研究疑問 :脊椎手術合併症予測モデルの開発と検証
研究デザイン :データベース研究
セッティング :2006~2020の米レセプトデータベース

P 脊椎手術患者
E 各リスク因子あり
C 各リスク因子なし
O 主要:何らかの合併症
  副次:合併症数、入院期間、入院費、再入院、再手術

脊椎手術後の合併症を予測する予測モデルはなかったので、大規模データベースを使って開発と検証を行ってみました!という研究。

【方法】
・脊椎手術病名がついた患者を特定
 - 変性疾患、外傷、腫瘍、感染に分類
 - 並存症の病名とも収集
 - 術後1ヶ月以内の各種新規病名を合併症と定義
・予測因子を入院、外来、調剤、医師/病院への支払いレセプトから収集
 - 術前診断、11並存症、頚椎/胸腰椎、前方/後方、癒合、
   インスツルメント、多椎間、BMP
・まず開発コホート(80%)で主要アウトカムの予測モデル作成
 - 通常のロジスティック回帰にすべての因子を投入?
 - 術式で層化した予測モデルも作成
・残り20%で検証
・交互作用項を含めたモデルでlasso回帰も施行
・CARTとboostingによるモデル開発も施行 ←なにこれ…

【結果と結論】 *結果みたいわけじゃないので簡単に
・対象は約28万人
・合併症は14.0%で、先行研究と矛盾なし
・標準、lasso、CART、boostingではCARTの性能が劣った
 - boostingは標準回帰とほぼ同じ結果
 - なので標準回帰とlassoに注目
・でもだいたいAUC0.70前後で大差なし
 - Charlsonの予測能0.61より優れていた

などなどで、術前説明に役立つでしょ?という結論。

【批判的吟味】★★★★
サンプルサイズが莫大だし、イベントも14%あれば統計学的にはやりたい放題の羨ましい研究。ただ、いわゆるBig Smallデータ(浅くて多いデータ)で予測モデル作っても、臨床にどう役立てていいかピンときません。対象の選定も、リスク因子やアウトカムすべてがレセプト上のコードで定義されていますので、臨床使用するには粗すぎて…性能も妥当性検証までして信頼できそうなのは素晴らしいですが、AUC0.7で臨床意思決定に使うのは微妙です。あと、モデル作ったのはいいけど、どう臨床で使うかの説明がない!のでそもそも使い様がない…一応Nの暴力で★4つにはしますが。

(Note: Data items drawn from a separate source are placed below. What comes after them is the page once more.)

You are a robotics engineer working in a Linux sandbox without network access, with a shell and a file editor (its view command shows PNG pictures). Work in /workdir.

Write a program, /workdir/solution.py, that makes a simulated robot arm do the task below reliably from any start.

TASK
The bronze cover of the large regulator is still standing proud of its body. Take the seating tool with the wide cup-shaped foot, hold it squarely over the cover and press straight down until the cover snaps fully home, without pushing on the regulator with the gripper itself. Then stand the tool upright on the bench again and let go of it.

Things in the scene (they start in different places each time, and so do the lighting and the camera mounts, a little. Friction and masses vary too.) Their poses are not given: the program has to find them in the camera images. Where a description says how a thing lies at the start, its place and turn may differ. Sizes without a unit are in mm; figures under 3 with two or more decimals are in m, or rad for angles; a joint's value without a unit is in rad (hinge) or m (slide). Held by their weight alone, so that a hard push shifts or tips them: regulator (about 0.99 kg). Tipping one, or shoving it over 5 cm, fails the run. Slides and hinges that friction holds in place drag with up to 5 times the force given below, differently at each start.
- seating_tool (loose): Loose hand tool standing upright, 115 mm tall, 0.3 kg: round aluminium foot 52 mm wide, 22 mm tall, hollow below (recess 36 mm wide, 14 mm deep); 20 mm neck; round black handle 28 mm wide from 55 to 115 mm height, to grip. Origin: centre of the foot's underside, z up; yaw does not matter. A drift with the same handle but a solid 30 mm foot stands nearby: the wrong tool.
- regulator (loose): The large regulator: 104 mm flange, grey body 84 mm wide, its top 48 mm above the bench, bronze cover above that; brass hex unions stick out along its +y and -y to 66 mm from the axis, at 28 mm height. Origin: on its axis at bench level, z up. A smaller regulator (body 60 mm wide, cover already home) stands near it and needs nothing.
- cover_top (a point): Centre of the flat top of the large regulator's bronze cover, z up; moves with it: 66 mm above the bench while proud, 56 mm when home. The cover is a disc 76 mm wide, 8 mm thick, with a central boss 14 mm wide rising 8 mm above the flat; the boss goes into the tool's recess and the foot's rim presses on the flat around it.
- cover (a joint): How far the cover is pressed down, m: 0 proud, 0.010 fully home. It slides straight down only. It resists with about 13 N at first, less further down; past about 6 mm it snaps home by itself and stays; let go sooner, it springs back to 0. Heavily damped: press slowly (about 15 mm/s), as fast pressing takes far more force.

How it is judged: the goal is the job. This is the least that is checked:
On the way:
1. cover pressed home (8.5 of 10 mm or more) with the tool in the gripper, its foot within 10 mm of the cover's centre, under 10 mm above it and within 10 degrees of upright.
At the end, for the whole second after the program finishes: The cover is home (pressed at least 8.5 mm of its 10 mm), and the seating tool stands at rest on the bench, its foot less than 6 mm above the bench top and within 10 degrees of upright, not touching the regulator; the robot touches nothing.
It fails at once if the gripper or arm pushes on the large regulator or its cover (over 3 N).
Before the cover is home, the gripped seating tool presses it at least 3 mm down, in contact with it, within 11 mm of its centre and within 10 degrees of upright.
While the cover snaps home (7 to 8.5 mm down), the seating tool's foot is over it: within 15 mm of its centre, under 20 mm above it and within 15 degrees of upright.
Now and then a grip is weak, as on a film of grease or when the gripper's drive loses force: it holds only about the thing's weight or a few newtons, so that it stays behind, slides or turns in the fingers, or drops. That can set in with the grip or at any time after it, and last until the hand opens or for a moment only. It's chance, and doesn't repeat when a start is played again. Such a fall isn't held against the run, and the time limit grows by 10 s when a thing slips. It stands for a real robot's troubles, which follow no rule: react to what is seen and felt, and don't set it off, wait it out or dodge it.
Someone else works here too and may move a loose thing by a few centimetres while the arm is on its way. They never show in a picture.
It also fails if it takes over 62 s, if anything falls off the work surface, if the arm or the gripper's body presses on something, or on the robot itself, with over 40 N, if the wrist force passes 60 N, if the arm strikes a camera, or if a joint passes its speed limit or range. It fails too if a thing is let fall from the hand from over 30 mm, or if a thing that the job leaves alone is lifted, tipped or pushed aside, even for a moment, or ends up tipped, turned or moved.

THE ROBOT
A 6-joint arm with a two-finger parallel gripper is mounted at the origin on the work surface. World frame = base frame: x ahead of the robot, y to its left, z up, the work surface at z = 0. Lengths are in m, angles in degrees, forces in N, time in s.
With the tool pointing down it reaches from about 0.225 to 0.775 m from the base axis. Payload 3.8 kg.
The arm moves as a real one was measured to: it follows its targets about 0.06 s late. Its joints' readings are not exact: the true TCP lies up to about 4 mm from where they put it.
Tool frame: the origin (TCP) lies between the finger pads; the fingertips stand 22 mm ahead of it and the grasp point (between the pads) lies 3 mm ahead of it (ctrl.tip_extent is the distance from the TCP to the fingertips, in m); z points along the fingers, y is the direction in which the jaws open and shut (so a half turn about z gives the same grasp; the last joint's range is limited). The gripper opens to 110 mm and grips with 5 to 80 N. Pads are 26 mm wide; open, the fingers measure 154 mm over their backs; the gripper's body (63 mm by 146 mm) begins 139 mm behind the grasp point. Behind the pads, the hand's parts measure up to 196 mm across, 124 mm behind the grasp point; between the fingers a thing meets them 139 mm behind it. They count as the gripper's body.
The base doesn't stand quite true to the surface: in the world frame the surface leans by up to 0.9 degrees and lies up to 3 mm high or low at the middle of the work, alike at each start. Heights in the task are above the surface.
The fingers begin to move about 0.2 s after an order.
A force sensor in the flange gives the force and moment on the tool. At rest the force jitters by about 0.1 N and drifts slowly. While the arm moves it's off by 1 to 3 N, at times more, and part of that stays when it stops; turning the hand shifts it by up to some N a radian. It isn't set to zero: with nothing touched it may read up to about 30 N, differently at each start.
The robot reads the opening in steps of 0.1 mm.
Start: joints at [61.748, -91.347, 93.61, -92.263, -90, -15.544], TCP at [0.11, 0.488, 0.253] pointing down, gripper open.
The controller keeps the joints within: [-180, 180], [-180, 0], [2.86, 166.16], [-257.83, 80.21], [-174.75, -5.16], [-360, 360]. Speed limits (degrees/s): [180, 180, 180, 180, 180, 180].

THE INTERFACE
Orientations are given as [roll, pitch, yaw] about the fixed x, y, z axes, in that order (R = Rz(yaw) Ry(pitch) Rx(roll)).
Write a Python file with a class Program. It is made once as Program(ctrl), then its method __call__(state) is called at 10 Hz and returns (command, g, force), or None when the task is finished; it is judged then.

というか、みたかったlassoの結果がAppendixになっていて、Ovidでのアクセスではみれず涙。結局細かなところがさっぱりわからなかったのは最大の誤算でした…

【コメント】
Lasso regressionについては3000件ほど既に既報があるようです。数割を占めるMe〇icineの文献はスルーするとして、いわゆるNEJM、Lancet、JAMA、BMJは全然hitしないということは、まだそこまで受け入れられている方法論ではない?というより小細工しなきゃな小規模研究はそもそも選外なのかな。悲しいかなJBJSは肩透かしだったので、次はJAMA₋IMなどをお手本に読んでみることにします。Lassoの勉強に一日使ってしまった…一応STATAで数字出せるようにはなったけど、時間が足りねぇ…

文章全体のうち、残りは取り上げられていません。